To return to the opening sentence of this blog and in spite of the above statements about the American emergency system not being socialized medicine, the American emergency room system is socialized medicine. The defining difference between the fully socialized medical systems and the American emergency room system is that the direct paying patients pays directly for the non-paying patients rather than the general public paying through taxation. How so? The hospital emergency rooms are required by law to provide services to non-paying patients, and naturally those costs are directly passed on to the paying patients.
Most Americans are generous and don’t begrudge helping out the less fortunate. However, there is something innately wrong with the government in a capitalistic system requiring medical services be provided to non-payers at the expense of the responsible and insured public.

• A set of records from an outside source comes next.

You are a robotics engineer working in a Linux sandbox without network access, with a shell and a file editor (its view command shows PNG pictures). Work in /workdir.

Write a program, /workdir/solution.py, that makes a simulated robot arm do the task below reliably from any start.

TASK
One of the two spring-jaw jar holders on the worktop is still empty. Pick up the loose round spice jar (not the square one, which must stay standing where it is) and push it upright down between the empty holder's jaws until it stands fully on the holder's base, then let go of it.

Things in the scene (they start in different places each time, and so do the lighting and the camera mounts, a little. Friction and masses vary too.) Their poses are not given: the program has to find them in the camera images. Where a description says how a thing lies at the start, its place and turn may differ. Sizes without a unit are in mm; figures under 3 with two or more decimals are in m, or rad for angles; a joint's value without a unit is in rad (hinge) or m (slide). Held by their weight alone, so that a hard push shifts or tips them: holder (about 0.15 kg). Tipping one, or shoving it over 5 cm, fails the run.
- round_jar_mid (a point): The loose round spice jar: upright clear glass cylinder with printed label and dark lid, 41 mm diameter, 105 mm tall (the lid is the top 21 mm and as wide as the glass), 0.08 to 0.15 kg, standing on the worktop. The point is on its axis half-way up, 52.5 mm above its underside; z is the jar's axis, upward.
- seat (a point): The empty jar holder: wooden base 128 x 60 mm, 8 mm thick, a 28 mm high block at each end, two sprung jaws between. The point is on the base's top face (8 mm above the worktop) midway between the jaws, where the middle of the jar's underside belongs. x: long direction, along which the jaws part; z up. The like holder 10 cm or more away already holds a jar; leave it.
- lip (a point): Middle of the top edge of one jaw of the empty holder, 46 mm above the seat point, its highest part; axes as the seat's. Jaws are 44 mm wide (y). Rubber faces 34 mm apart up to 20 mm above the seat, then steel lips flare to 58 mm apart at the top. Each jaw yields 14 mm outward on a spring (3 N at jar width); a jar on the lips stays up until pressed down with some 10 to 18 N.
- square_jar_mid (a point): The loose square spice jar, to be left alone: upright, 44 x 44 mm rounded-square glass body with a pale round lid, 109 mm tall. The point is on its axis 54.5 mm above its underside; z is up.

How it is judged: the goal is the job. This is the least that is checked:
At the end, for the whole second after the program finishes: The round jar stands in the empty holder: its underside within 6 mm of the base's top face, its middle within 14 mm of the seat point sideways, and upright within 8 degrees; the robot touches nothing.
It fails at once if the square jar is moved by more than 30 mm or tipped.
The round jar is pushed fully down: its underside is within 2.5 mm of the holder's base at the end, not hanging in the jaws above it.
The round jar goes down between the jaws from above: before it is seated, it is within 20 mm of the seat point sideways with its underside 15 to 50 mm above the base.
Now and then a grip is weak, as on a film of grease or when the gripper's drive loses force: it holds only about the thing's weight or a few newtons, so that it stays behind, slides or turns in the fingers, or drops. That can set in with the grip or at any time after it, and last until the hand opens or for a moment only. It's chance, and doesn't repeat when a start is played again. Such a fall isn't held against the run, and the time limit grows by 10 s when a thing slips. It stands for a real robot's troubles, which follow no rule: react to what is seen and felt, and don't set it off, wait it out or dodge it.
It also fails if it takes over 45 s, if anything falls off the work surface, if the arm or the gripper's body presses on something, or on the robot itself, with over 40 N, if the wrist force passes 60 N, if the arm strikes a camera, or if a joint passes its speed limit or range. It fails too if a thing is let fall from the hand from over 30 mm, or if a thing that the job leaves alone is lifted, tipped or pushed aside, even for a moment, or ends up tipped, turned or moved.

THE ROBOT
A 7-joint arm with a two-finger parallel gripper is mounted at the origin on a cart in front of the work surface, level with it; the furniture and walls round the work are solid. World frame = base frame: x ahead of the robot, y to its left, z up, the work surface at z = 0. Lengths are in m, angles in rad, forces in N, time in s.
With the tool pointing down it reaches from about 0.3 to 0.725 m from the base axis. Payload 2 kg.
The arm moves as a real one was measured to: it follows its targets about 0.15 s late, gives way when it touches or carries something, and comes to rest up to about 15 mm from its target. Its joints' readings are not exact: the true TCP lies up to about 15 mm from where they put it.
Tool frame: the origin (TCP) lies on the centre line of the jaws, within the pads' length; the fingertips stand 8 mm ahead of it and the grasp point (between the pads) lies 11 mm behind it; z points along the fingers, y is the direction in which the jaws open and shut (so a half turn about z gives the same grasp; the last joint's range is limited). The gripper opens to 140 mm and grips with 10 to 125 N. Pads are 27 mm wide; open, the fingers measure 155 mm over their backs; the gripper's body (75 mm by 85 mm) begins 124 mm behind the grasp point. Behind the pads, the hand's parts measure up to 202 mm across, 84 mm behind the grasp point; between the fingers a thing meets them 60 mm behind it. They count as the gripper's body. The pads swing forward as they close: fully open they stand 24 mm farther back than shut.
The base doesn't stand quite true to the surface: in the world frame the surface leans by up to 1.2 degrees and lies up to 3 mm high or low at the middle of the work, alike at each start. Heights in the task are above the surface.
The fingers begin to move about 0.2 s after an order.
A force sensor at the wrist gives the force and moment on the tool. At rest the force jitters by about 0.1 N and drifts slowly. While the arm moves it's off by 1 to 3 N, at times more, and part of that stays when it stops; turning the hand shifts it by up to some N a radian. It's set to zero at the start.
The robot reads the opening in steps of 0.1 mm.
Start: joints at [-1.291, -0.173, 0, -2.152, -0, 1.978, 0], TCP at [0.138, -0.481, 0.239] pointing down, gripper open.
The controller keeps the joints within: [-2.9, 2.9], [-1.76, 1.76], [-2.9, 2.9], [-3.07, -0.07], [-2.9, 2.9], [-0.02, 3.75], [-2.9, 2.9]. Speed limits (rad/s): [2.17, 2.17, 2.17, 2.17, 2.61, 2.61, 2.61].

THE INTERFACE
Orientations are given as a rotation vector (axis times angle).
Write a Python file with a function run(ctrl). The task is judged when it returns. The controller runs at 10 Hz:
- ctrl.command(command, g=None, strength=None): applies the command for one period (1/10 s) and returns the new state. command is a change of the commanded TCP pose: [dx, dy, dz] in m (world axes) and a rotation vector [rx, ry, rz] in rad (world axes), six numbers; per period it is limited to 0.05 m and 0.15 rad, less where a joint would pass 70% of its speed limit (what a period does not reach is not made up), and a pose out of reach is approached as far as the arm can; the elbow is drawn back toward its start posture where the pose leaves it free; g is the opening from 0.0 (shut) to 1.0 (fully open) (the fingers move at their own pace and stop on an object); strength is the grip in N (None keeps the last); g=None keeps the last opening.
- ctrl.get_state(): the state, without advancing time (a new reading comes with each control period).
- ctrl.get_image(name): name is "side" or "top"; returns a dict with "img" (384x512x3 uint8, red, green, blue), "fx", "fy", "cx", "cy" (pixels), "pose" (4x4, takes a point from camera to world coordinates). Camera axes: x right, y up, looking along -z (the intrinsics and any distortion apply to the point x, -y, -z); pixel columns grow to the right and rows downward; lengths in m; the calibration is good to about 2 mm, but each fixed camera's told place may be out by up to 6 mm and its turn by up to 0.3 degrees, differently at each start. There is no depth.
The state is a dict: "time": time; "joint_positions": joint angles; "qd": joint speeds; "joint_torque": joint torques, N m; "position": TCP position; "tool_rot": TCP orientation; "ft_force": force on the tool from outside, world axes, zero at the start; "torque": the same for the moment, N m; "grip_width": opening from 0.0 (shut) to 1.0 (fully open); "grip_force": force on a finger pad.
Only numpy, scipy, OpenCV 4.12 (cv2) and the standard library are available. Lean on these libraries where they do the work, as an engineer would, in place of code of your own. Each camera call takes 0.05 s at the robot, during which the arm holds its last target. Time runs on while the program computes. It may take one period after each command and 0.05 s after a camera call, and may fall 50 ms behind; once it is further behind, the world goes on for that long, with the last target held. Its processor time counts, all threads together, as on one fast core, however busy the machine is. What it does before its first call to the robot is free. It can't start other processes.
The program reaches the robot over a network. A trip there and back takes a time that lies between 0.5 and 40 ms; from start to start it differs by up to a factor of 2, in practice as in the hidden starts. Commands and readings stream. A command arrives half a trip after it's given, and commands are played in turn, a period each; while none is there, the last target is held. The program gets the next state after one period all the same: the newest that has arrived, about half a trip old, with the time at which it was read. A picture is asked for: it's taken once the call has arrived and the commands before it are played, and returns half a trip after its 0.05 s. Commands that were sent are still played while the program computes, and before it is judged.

Two classes of non-paying patients are clogging the emergency rooms and driving up the cost of services for the paying patients: the unemployed/underemployed without medical insurance; and the irresponsible. Sometimes they are one in the same. Hospitals are closing emergency rooms to curb expenses that are driving the hospitals into insolvency.
The unemployed/underemployed without medical insurance has no choice but to turn to the emergency rooms for non-emergency ailments that the insured and those with assets take to their personal physicians. Fueling the overload of the emergency rooms in So. CA is the illegal alien populous, who are without medical insurance and substantive income to pay for the services out-of-pocket. If for no other reason than to unburden the emergency rooms, it is imperative that the illegal immigration problem be resolved. As cruel as it may seem, it is time to refuse non-emergency treatment in the emergency rooms.
Solving the illegal alien problem will not solve the problem of the values lacking legal citizens, who act irresponsibly and suck unashamedly at the public medical tit. There is no doubt that the bleeding pregnant patient needed emergency medical services. But, why should the public pay for this example of total personal and social irresponsibility? The pregnant woman is a social parasite with her unabashed, irresponsible fornicating and deliberate impregnating. If there ever was a candidate for sterility, she’s one.
I propose that those who choose to act irresponsibly, like this pregnant woman, are forced to pay a price for medical services. And, that price should be sterilization. The public paying for that medical procedure will save lots of money in the long run.
Before it starts, I know that the liberal/left are going to start yelling racism and eugenics. But, it is neither. It is simply recognizing the principle of individual responsibility and affirming that everyone should pull his own weight in society. There is nothing wrong with the concept that there is no free lunch and that you have to pay to play. Curbing non-emergency use of emergency rooms and eliminating repetitive uses of the emergency rooms by the irresponsible will unclog the system and allow for the delivery of superior emergency room services.